No Exit: Will "A Short Financial Crisis Become a Long One"?

By happenstance, three articles in the Financial Times provide useful, if disheartening, triangulation on the credit crisis. In sum, the markets are a mess, policymakers don’t agree on what to do, and there may be nothing they can do except make matters worse.

Last week was by any standards a bad week, with the Fed’s new liquidity measures an apparent reaction to a continuing deterioration in the market for Freddie Mac and Fannie Mae debt issues, which is a sign of how much confidence has fallen. Even though, as Brad Setser pointed out, push comes to shove, the Federal government would have to support the agencies, investors are instead taking a dim view of the GSEs’ not very pretty balance sheets.
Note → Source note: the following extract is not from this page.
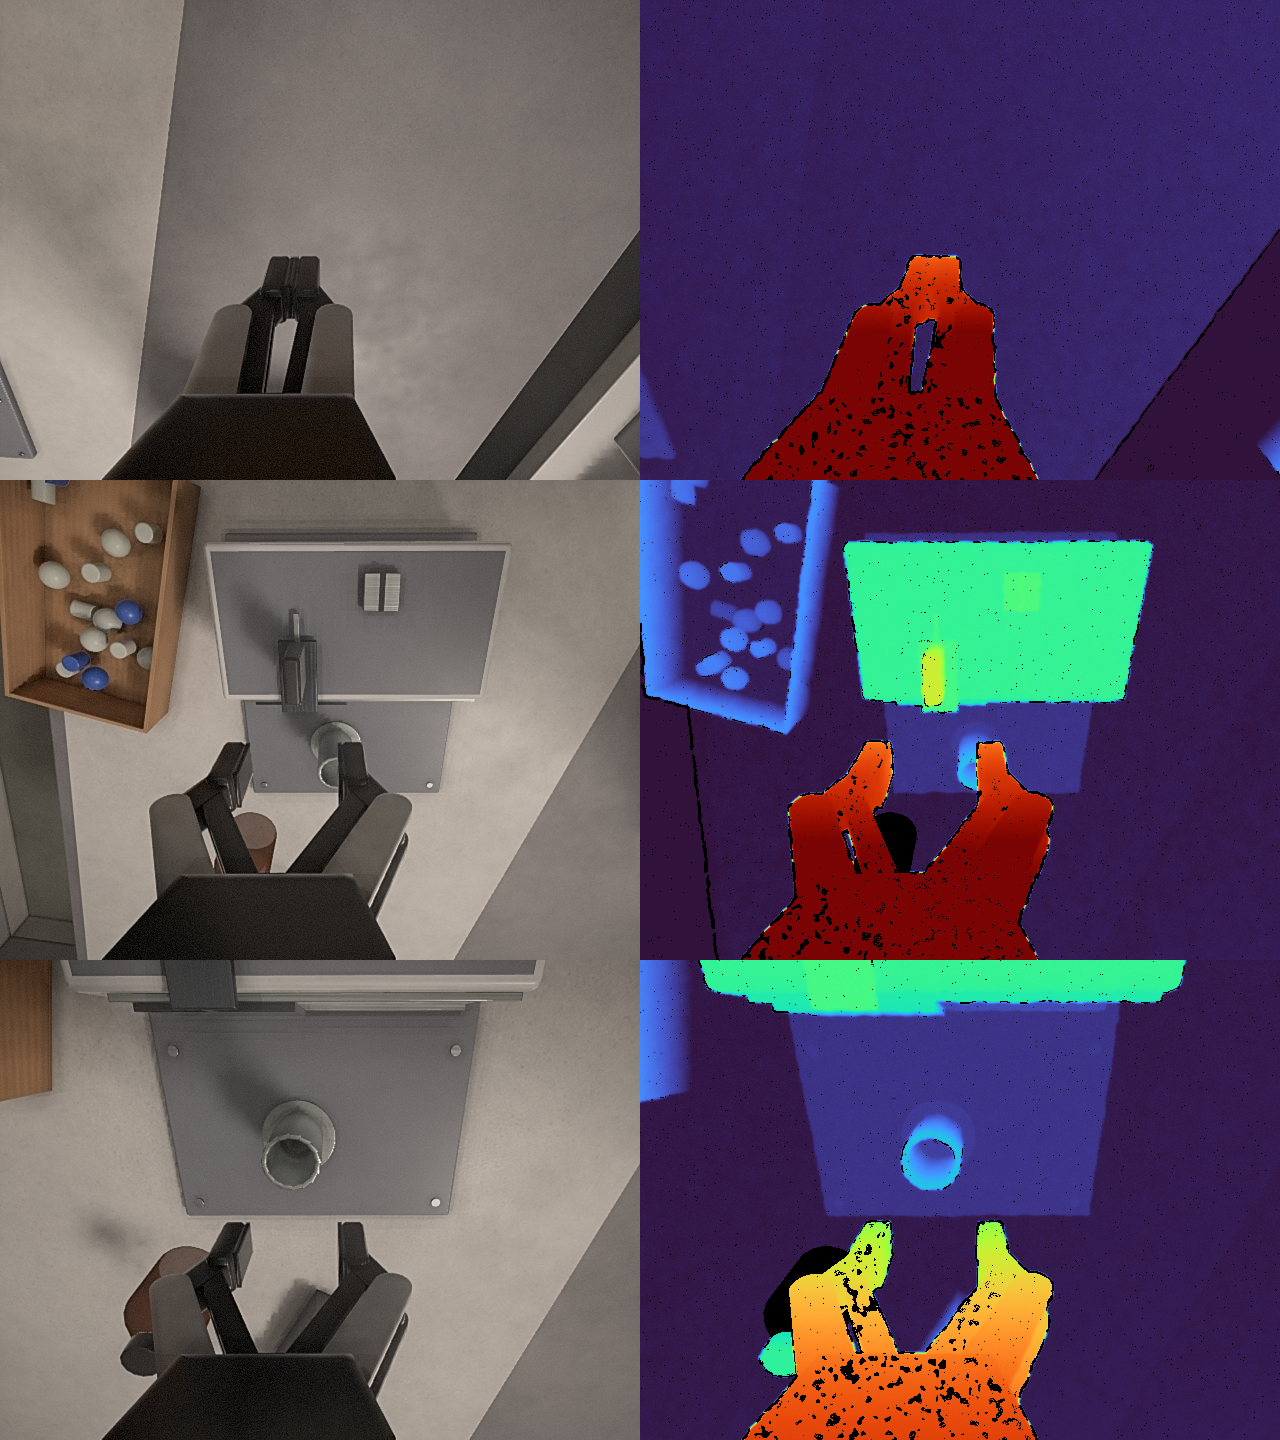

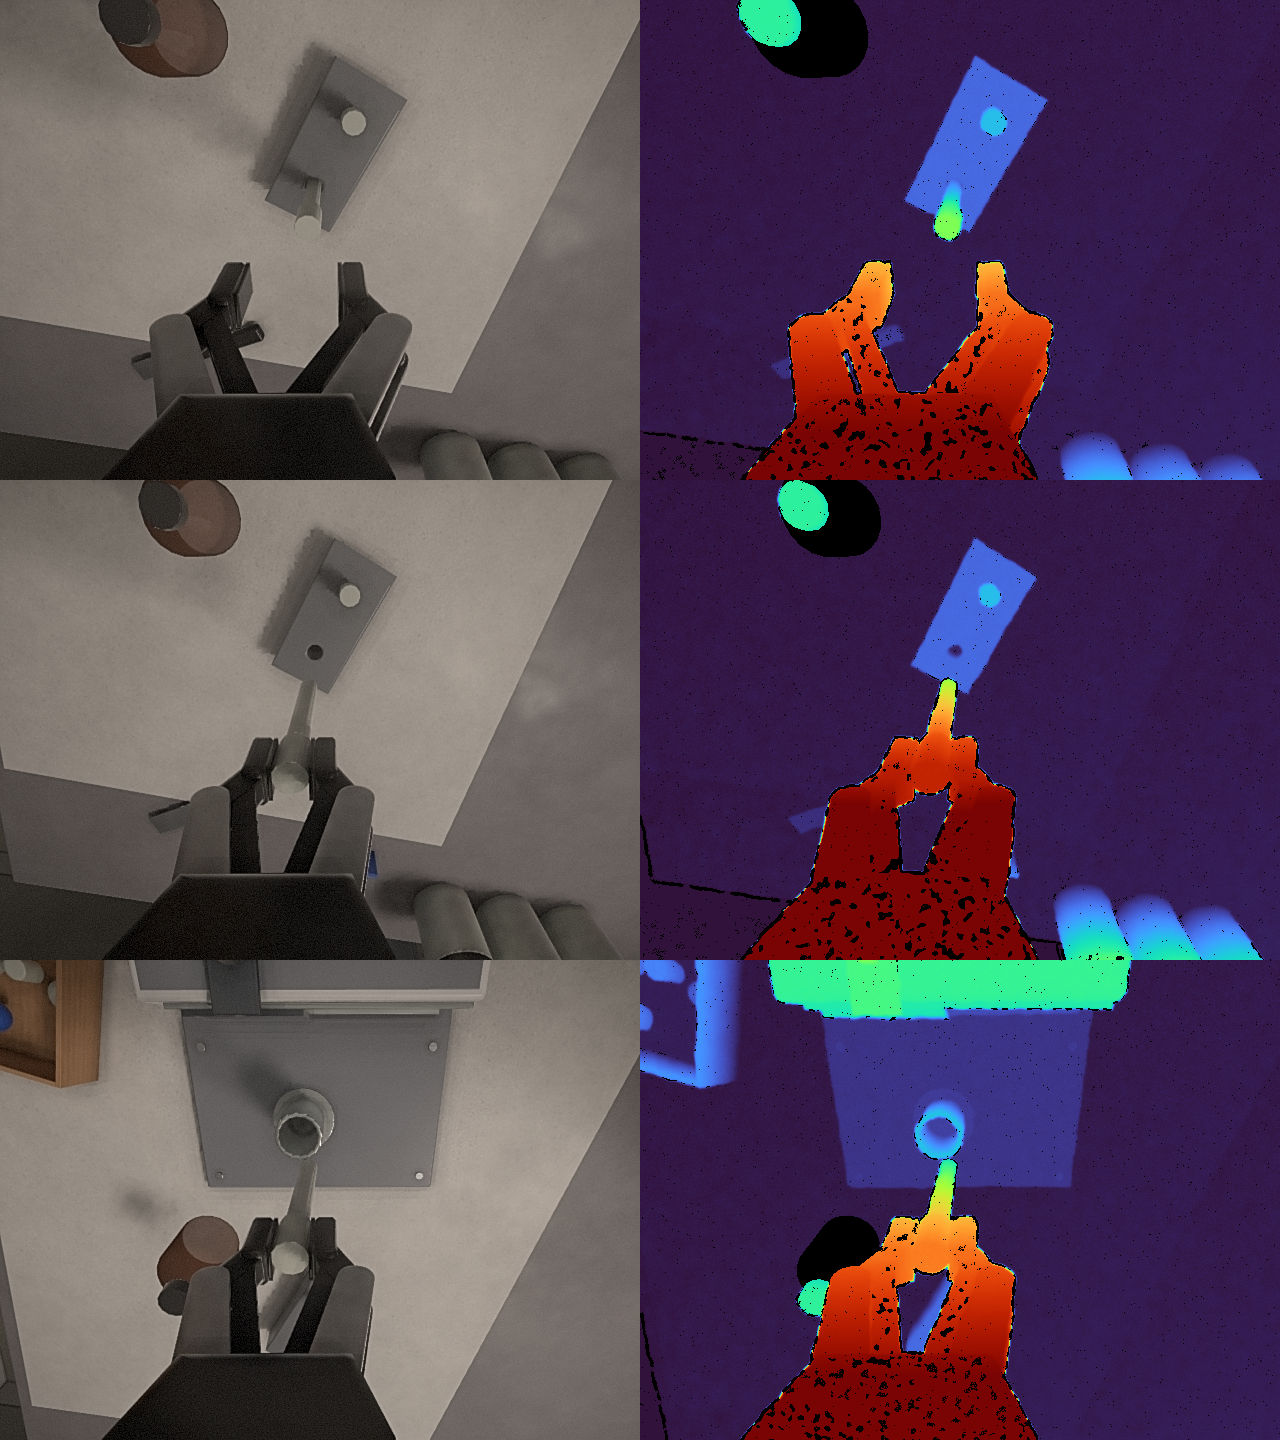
The FT points out today in “Credit derivatives turmoil strikes,” that the less well publicized, but very large credit derivatives market (over $45 trillion in notional value; estimates of its economic value vary widely) is in a state of near meltdown due to hedge fund failures and credit unwindings, Worse, the sharp in swap prices leads to higher borrowing costs. And we warned of counterparty risk months ago; it’s now a widespread concern.

From the FT:

Turmoil in the credit derivatives markets is having an increasingly brutal impact on the wider financial system as a vicious cycle of forced selling drives risk premiums on company debt to new highs.

The trend accelerated on both sides of the Atlantic last week as investors rushed to unwind highly leveraged positions in complex structured products. The cost of protecting US investment grade debt against default soared to a high of 188 basis points, from 80bp in January.

In Europe, the cost of insuring the debt of the 125 investment-grade companies in the benchmark iTraxx Europe index surged to a new high of 156bp, before closing at 146bp on Friday. A move above 150bp would spark the unwinding of structured trades, according to BNP Paribas…

Liquidating structured credit instruments requires buying large amounts of protection using credit default swaps. This, in turn, drives the cost of protection higher, potentially triggering a chain reaction.

“There is potential for some wild and possibly inexplicable price movements as the unwinds get bigger,” said Mehernosh Engineer, credit strategist at BNP…

Tim Bond, head of global asset allocation at Barclays Capital, said: “It’s inflicting heavy losses on the banking system, eroding their capital and reducing their ability to lend. The spread widening is so severe, you’re seeing a rise in borrowing rates across the board for everybody except top-quality governments. It’s affecting both the price and availability of credit.”

Some structured credit vehicles have in-built triggers that force them to be liquidated.

Bank of America estimates that if the cost of US investment grade credit insurance rises above 200bp, the unwinding of structures could trigger a jump towards 220bp.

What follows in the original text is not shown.